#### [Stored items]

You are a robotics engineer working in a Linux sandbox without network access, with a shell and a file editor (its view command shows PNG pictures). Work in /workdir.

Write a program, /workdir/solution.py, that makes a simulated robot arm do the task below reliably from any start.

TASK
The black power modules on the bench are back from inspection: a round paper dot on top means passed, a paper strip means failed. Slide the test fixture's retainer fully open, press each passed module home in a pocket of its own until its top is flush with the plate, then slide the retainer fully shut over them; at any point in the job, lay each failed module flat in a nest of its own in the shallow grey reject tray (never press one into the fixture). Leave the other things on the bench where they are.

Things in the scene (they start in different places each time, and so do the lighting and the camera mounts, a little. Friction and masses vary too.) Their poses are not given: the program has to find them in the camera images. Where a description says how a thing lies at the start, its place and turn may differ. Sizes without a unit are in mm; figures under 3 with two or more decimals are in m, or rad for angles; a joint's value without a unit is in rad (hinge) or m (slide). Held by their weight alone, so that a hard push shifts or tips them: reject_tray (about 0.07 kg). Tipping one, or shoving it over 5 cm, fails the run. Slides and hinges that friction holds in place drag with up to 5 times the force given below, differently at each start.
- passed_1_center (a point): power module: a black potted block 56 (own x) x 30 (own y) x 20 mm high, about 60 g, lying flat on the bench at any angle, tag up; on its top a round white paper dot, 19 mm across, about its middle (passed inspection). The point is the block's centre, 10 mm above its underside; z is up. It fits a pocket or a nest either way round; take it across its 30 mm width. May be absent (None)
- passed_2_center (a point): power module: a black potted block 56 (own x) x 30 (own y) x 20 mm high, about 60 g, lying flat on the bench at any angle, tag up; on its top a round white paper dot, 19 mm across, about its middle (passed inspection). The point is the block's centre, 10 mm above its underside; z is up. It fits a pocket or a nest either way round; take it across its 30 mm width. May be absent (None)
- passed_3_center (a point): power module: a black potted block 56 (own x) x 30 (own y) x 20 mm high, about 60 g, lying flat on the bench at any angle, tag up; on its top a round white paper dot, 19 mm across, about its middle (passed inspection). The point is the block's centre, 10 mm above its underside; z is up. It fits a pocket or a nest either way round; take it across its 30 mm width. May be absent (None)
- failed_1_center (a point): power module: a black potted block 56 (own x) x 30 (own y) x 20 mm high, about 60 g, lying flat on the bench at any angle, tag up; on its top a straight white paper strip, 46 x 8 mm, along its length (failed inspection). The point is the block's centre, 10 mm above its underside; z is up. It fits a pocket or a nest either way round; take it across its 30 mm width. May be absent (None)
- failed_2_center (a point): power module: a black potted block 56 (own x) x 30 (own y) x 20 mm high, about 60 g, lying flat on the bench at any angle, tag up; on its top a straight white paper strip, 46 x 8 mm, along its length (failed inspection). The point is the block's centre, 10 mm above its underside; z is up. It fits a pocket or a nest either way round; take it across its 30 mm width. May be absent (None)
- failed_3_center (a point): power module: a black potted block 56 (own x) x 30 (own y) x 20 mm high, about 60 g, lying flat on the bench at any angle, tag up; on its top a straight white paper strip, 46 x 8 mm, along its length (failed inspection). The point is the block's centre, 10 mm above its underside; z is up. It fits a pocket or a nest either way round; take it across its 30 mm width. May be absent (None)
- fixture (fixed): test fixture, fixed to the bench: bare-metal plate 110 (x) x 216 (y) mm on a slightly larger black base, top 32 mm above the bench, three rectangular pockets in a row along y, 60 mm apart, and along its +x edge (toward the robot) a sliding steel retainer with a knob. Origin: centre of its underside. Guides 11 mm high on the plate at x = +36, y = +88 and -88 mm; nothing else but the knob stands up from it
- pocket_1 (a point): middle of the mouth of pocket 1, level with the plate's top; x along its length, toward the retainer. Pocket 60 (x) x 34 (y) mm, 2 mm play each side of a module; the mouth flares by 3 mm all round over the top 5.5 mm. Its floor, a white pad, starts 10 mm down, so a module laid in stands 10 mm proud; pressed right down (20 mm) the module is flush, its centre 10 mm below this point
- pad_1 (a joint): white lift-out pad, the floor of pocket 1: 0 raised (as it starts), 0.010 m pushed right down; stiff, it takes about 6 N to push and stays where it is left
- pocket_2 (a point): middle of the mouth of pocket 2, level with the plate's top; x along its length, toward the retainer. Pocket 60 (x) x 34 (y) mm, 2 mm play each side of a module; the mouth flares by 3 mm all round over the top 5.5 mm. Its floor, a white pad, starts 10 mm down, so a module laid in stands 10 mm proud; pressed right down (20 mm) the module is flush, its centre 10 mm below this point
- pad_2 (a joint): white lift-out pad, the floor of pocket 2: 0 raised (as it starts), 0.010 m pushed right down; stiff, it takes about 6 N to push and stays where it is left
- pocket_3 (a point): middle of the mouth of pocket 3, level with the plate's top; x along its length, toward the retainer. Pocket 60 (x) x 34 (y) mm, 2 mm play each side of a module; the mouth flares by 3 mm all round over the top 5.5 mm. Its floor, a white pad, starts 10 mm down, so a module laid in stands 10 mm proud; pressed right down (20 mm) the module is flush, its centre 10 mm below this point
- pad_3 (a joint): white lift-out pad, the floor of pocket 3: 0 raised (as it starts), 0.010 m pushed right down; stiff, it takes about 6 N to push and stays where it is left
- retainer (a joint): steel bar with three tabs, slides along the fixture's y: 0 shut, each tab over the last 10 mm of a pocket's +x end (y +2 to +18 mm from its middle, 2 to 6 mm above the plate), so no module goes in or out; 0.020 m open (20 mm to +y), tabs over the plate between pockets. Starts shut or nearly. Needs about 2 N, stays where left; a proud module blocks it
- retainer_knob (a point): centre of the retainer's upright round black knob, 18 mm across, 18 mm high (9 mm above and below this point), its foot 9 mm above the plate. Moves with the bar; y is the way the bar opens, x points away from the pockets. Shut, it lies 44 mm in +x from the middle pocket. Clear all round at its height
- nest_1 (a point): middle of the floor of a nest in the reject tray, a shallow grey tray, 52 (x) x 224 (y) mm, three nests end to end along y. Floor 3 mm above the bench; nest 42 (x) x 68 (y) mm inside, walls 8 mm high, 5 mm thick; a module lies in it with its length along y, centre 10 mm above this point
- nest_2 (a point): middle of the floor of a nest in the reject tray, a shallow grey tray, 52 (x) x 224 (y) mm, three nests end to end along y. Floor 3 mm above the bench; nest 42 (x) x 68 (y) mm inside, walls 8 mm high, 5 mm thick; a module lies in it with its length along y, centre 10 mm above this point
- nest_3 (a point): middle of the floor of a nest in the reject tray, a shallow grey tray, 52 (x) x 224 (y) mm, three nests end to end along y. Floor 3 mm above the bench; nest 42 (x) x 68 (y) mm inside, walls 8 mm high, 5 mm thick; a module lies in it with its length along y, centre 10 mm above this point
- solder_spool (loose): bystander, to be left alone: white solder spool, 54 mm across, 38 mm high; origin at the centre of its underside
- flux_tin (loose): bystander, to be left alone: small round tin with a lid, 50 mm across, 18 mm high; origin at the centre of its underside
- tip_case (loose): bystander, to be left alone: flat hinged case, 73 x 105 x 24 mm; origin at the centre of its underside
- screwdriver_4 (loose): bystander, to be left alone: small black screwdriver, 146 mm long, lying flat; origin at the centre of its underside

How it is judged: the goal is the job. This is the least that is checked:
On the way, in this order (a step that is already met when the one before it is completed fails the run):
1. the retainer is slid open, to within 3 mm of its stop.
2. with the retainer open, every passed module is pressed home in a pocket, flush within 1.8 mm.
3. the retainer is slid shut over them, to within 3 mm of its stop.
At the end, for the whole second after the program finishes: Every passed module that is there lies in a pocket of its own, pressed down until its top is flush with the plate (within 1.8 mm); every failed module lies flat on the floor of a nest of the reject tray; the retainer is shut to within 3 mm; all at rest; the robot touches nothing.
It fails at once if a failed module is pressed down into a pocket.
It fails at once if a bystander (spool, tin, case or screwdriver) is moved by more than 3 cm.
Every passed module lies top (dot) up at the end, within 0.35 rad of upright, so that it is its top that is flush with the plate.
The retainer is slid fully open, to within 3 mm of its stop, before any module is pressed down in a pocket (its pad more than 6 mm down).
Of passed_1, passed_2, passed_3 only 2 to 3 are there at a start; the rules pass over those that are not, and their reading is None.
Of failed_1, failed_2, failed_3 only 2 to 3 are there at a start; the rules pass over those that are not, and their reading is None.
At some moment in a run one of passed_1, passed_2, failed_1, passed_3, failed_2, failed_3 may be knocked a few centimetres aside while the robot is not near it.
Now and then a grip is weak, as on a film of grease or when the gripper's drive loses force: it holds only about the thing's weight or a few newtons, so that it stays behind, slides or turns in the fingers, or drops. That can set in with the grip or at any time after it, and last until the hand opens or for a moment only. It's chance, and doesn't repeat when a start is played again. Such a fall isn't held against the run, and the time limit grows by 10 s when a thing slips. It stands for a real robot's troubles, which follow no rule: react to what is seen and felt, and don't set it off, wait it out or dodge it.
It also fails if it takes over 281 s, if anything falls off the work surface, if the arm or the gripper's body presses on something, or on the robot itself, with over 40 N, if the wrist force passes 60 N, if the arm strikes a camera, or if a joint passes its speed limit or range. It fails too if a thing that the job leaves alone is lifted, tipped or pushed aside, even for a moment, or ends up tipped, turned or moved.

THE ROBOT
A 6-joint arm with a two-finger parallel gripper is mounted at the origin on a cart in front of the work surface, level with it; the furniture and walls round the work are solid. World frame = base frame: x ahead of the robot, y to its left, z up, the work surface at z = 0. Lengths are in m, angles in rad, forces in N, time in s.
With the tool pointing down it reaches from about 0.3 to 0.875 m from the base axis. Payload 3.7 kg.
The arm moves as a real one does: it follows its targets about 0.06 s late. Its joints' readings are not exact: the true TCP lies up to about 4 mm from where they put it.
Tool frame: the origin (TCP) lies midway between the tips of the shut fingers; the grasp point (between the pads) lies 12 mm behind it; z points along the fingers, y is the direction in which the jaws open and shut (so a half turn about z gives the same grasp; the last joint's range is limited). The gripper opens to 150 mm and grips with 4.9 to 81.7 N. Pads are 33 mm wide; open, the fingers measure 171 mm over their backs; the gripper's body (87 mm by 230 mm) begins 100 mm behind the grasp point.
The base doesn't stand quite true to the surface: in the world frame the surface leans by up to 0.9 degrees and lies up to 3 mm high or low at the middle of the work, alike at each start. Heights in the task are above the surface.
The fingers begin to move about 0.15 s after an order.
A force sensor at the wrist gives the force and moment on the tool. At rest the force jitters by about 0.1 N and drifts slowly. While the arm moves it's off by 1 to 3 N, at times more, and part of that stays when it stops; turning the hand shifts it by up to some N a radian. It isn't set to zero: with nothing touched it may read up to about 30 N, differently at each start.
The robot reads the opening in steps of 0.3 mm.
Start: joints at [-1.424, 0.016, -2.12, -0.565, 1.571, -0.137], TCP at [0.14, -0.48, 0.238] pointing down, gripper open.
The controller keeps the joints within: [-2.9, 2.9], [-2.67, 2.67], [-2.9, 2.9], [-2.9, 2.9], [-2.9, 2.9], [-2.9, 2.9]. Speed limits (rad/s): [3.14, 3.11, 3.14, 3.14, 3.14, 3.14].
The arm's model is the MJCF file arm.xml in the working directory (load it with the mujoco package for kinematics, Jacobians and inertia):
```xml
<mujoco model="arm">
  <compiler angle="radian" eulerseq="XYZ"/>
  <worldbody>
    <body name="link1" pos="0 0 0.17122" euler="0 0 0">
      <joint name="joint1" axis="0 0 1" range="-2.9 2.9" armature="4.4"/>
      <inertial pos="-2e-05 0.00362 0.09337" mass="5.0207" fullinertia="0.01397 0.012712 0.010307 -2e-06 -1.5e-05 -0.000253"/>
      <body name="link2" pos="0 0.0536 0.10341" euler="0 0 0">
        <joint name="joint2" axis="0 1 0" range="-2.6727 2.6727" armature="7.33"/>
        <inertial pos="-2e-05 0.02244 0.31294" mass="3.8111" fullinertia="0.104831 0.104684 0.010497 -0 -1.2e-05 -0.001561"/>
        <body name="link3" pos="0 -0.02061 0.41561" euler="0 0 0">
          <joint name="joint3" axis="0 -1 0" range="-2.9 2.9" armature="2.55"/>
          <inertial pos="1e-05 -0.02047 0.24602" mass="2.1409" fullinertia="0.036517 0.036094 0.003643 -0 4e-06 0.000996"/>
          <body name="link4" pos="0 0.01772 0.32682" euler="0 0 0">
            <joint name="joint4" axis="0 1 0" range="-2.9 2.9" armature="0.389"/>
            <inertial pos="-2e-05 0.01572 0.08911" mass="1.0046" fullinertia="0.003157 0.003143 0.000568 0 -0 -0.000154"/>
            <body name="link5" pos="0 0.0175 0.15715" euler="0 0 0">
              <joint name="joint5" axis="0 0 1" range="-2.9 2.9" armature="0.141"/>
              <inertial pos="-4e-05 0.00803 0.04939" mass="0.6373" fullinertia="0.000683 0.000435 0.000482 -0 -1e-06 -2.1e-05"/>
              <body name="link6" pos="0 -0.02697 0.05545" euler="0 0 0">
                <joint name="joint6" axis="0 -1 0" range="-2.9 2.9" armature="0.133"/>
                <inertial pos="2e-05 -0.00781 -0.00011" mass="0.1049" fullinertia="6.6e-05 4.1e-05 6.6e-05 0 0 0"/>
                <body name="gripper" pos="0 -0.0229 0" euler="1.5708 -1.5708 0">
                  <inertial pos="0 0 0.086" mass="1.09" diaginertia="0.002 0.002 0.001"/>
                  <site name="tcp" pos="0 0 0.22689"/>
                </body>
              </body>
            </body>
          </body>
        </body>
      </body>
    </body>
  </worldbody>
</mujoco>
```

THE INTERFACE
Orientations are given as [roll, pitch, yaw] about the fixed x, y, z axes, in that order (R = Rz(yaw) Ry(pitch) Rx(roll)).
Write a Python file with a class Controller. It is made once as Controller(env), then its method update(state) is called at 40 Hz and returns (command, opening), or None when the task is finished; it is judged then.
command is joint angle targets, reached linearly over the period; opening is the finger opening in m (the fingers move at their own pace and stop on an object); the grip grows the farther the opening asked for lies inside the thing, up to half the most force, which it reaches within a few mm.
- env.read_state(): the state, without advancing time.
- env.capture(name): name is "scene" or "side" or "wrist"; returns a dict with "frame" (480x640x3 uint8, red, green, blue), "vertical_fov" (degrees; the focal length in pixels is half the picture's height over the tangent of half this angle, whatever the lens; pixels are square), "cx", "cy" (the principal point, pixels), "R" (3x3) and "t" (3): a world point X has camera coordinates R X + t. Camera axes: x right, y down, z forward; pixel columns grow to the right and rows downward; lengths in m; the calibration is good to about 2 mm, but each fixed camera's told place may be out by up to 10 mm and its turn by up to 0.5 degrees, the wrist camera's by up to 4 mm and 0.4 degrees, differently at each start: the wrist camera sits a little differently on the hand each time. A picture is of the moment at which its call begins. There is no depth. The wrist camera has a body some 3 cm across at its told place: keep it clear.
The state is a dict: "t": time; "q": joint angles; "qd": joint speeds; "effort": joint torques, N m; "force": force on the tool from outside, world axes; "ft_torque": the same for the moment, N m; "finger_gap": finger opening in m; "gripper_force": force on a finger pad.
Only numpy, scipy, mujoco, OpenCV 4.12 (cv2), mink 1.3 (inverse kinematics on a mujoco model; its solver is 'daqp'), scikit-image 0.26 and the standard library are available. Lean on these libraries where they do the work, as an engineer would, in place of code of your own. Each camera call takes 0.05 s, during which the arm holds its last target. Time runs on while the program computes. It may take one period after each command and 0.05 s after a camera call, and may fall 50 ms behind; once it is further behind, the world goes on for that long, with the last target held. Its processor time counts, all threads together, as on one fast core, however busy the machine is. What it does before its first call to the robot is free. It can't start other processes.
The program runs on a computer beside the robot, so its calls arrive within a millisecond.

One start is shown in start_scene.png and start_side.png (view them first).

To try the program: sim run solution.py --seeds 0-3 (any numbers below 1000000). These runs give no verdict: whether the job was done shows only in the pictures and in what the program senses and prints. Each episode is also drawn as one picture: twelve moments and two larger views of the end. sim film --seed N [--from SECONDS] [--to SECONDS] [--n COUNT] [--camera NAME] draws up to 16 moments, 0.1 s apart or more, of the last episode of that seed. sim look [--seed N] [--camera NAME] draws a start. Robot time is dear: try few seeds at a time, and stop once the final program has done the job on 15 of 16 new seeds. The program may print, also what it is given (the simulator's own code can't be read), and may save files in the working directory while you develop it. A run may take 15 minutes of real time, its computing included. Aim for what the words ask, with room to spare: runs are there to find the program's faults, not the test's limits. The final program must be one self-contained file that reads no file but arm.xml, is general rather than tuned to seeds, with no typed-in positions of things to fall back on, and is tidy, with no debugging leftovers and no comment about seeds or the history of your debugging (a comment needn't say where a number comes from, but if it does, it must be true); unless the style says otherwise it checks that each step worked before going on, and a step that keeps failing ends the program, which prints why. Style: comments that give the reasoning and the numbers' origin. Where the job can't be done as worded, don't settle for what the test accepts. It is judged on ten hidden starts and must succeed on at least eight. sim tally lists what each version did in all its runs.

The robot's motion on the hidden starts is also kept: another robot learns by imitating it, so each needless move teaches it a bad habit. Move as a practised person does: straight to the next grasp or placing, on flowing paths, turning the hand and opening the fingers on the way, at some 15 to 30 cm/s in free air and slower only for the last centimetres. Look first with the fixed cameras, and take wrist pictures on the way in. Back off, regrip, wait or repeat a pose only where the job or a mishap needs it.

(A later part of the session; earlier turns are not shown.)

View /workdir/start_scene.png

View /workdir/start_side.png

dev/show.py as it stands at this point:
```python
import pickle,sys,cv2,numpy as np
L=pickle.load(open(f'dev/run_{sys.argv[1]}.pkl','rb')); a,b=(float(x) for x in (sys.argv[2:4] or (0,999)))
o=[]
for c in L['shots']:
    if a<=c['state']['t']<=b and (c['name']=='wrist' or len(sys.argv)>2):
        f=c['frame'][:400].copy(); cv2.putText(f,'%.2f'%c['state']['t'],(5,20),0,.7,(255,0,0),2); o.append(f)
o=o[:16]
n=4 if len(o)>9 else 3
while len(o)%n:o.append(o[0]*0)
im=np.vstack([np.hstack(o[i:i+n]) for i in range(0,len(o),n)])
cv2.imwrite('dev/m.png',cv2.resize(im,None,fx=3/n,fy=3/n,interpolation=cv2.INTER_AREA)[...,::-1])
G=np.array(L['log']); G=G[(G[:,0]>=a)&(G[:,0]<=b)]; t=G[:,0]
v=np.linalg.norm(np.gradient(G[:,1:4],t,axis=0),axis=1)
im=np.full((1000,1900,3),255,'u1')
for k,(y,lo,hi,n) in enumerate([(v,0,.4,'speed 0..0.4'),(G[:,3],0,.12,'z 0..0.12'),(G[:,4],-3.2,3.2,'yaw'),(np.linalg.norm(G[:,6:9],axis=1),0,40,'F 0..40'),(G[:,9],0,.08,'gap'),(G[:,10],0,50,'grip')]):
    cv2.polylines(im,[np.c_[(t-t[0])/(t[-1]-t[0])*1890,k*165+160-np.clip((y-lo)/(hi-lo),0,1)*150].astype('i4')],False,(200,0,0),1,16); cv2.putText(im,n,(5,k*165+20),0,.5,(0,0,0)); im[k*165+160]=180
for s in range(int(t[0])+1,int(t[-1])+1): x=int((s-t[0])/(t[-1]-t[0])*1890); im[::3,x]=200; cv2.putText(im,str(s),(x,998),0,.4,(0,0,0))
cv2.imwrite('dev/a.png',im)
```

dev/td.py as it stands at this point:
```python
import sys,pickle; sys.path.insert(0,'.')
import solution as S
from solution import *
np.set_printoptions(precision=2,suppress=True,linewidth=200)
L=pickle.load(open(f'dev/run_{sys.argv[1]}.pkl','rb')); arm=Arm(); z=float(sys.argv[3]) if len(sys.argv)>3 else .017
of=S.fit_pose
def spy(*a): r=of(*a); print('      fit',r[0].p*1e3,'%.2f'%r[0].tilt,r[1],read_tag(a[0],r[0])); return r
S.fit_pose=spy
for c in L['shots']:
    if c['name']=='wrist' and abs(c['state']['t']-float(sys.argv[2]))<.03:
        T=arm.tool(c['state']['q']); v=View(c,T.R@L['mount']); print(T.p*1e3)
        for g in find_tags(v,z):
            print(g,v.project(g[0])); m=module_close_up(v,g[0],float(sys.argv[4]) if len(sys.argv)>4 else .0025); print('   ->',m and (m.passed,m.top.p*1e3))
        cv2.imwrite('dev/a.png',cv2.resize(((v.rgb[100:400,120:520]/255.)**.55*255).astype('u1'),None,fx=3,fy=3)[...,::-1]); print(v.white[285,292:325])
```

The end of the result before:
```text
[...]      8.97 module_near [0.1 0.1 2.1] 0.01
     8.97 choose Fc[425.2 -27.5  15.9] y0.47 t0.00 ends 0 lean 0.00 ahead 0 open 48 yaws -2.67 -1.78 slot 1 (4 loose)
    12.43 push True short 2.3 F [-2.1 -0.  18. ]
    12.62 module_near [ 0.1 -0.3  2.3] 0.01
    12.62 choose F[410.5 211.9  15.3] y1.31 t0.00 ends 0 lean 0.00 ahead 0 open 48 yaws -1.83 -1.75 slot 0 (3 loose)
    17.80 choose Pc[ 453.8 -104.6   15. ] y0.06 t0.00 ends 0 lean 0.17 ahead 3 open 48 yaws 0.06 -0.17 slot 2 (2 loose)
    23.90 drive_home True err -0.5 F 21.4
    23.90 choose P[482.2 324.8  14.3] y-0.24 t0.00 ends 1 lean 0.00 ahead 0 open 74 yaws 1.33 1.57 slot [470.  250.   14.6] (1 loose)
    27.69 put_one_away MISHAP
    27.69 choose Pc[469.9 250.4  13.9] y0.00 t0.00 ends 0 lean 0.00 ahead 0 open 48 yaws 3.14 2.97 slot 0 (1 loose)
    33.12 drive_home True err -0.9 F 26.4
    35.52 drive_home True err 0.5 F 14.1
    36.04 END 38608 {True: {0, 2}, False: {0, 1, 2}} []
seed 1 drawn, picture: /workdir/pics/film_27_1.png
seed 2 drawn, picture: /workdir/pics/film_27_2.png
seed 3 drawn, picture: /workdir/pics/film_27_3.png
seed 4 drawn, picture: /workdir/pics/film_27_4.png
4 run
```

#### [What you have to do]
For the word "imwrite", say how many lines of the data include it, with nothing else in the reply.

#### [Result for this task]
3